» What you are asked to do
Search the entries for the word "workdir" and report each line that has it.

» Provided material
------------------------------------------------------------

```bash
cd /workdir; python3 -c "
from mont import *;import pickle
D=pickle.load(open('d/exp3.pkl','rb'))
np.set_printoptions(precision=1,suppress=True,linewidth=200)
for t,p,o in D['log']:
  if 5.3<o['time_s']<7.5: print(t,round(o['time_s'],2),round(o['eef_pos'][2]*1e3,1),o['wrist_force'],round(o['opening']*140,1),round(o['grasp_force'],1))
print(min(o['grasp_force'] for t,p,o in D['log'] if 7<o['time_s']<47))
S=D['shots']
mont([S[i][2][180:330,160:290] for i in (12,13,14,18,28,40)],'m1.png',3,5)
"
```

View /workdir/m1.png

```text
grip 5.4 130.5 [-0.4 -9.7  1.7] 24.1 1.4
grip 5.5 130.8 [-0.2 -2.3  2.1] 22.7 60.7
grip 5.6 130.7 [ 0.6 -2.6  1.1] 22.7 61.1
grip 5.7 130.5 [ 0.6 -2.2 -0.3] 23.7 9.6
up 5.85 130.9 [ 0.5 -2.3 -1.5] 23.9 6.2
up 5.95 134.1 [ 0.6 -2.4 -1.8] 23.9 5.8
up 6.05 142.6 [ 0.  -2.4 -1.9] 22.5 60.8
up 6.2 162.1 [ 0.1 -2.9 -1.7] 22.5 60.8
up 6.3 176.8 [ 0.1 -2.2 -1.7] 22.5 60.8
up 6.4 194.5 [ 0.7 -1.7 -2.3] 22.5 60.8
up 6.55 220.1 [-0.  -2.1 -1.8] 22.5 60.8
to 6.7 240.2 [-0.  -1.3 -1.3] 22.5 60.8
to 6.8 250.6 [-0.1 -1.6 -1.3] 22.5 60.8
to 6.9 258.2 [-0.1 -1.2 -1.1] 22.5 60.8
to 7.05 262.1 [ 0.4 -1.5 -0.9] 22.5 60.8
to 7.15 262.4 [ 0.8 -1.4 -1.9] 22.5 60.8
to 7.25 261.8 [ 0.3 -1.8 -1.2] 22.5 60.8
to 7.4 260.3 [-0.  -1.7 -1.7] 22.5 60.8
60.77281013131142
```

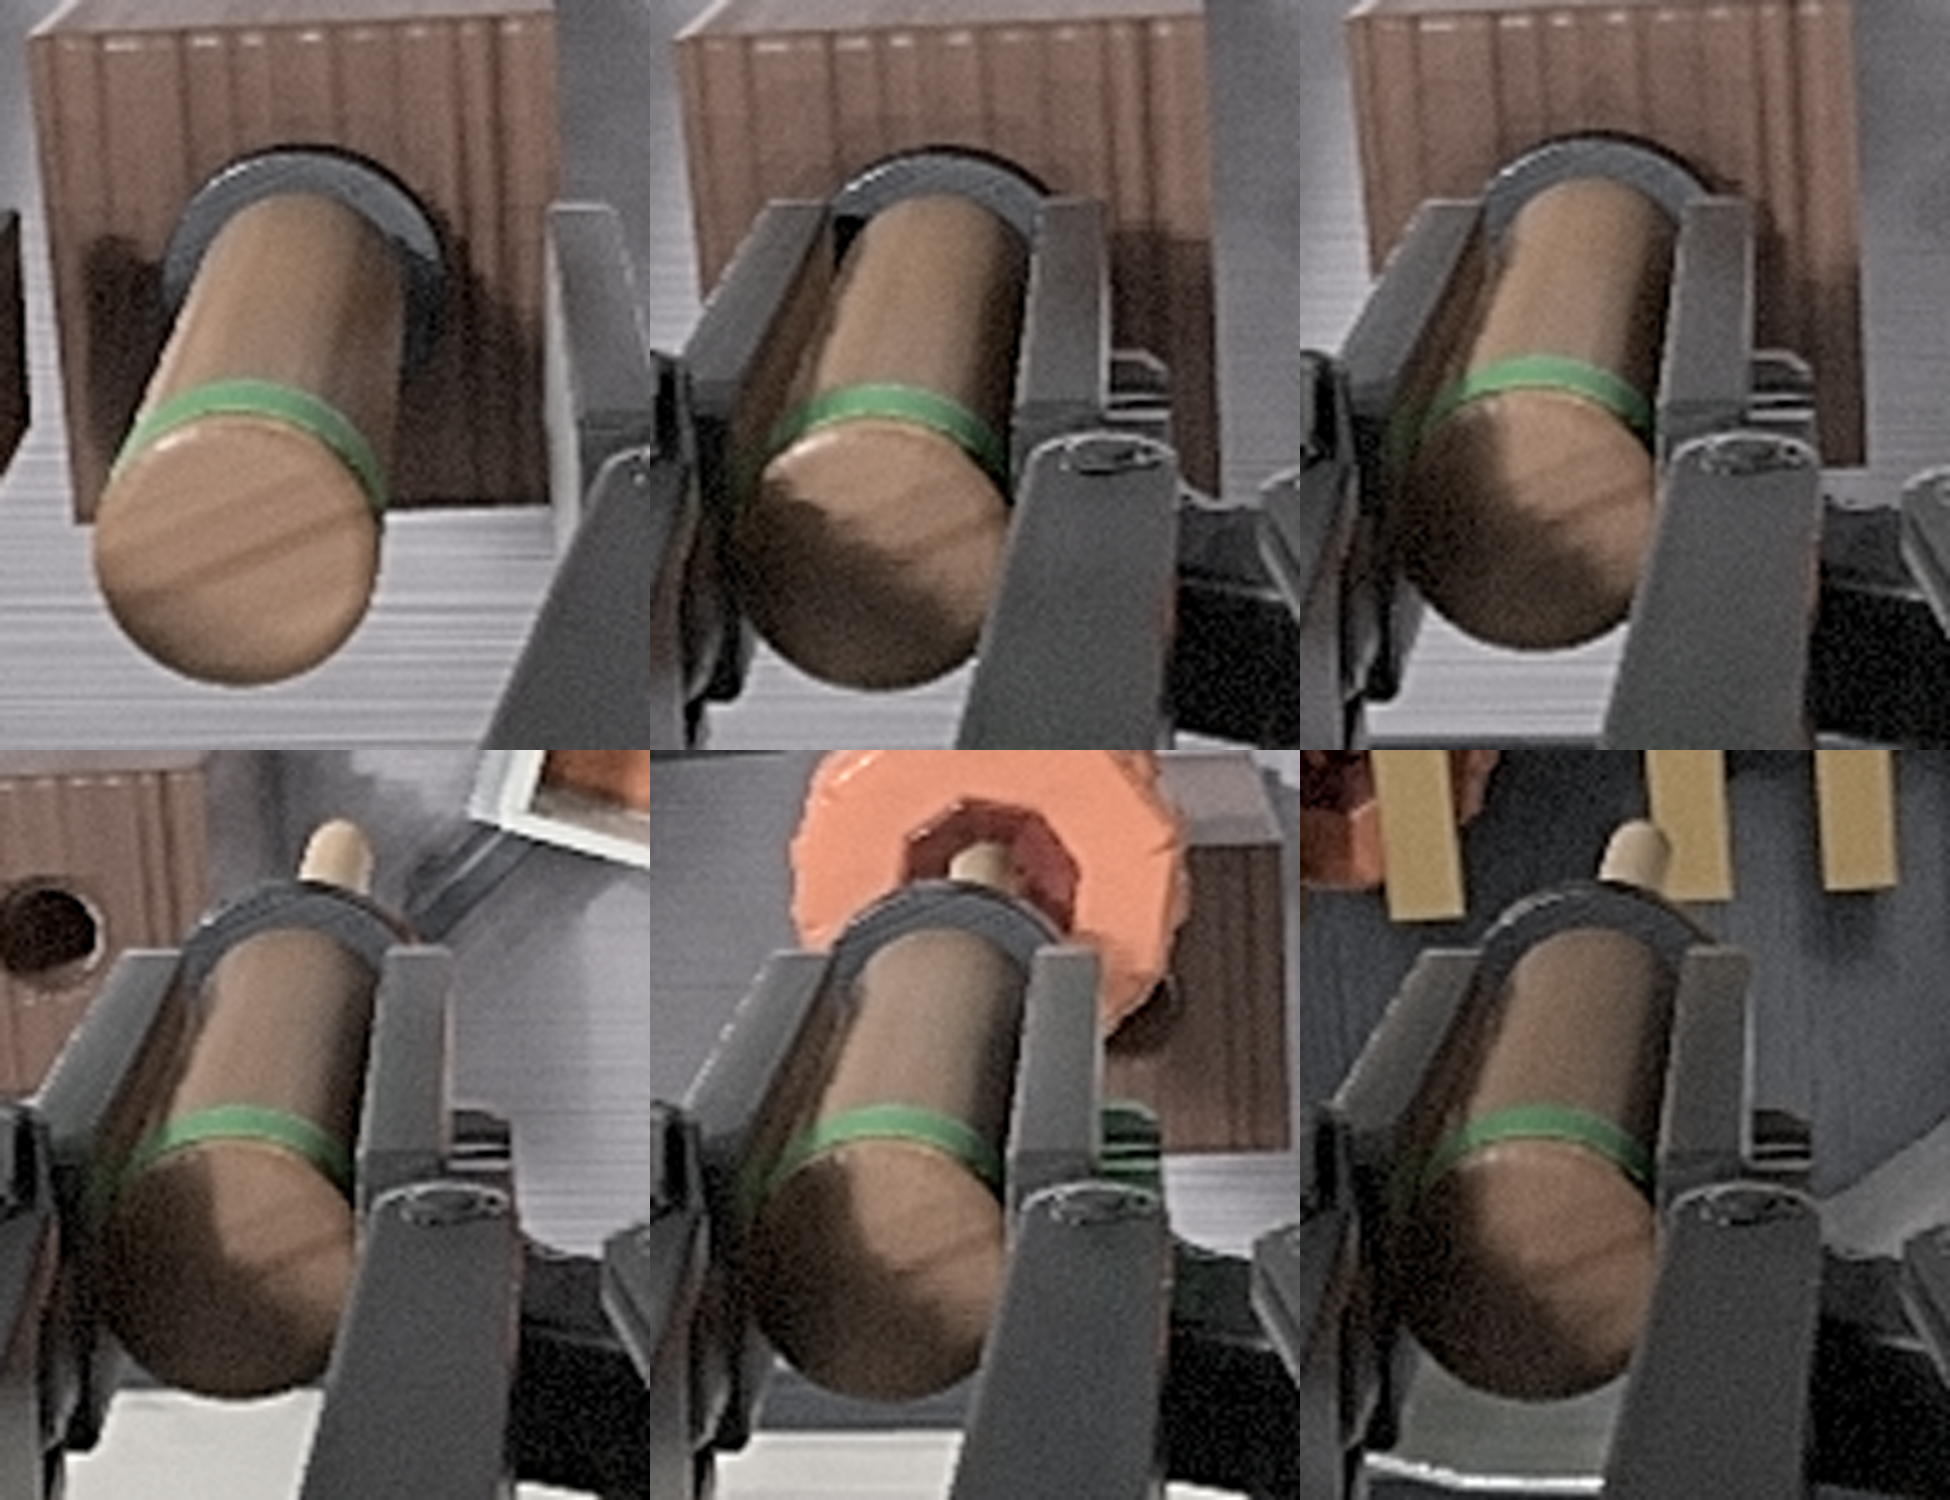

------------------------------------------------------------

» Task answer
cd /workdir; python3 -c "
View /workdir/m1.png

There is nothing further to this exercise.